Le blues est probablement né à l’extrême fin du XIXe siècle dans la région dite du Delta, entre Mississippi et rivière Yazoo, au Sud de Memphis. Mais il n’a été enregistré qu’en 1920, date où il était déjà devenu très populaire parmi les Noirs du Sud, se répandant déjà au-delà de son aire d’origine. C’est sur ce rural blues qu’il faut s’arrêter, si l’on veut comprendre tout ce qui se joue dans cette musique étrangement intemporelle.

Le but de cette présentation, au fil des articles, sera d’introduire tout un chacun au blues, dans sa forme la plus authentique, aussi bien à travers les artistes qui l’ont forgé que ceux qui le perpétuent. De faire découvrir des noms ou des albums, qui laissent entrevoir toute la force du genre, avec la transcendance et l’empathie comme dialogue.
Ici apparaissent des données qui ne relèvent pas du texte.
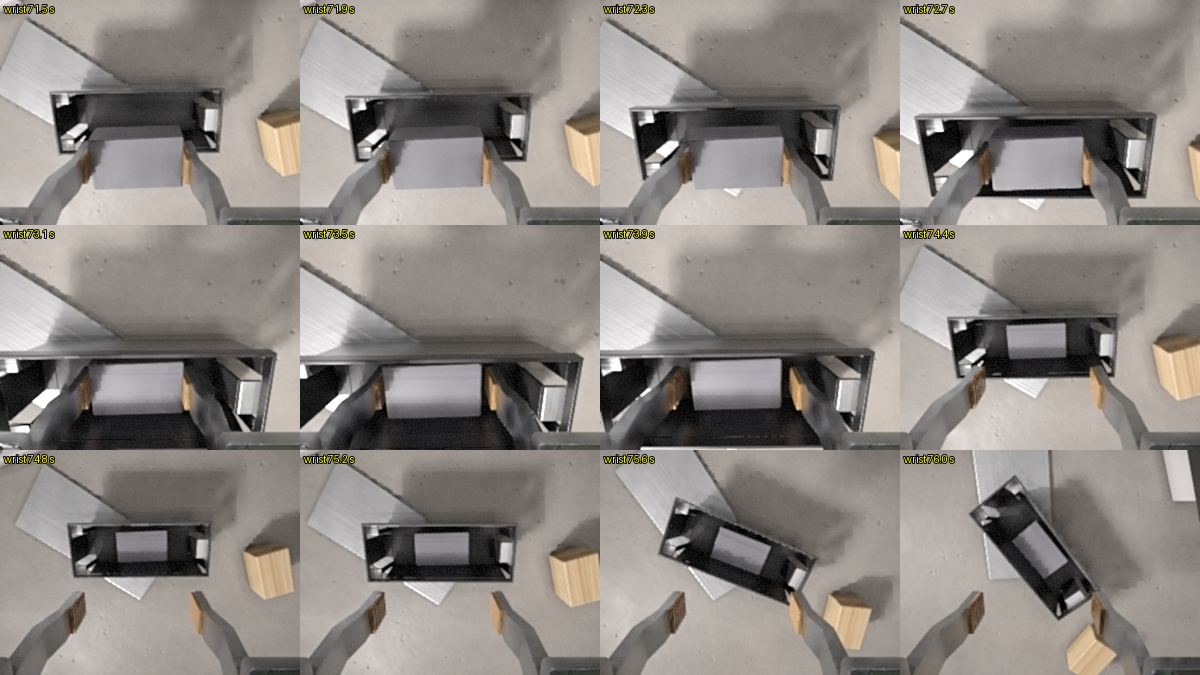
Et de révéler l’argument éminemment social qui l’habite, et qui en fait cette musique du présent, bien plus actuelle qu’on le croit parfois.

Remarque technique : les vidéos ponctuant les articles correspondent le plus souvent à des versions live ou altérées, mais présentant un intérêt, aussi bien pour saisir l’artiste que pour rendre la lecture plus vivante. En revanche, elle ne correspondent donc pas aux versions studios, qui sont bien sûr indispensables et pour leur part accessibles en cliquant sur les liens hypertextes de certains titres cités dans les articles. Ces versions sont donc en général statiques, c’est-à-dire qu’il n’y a qu’un fichier audio.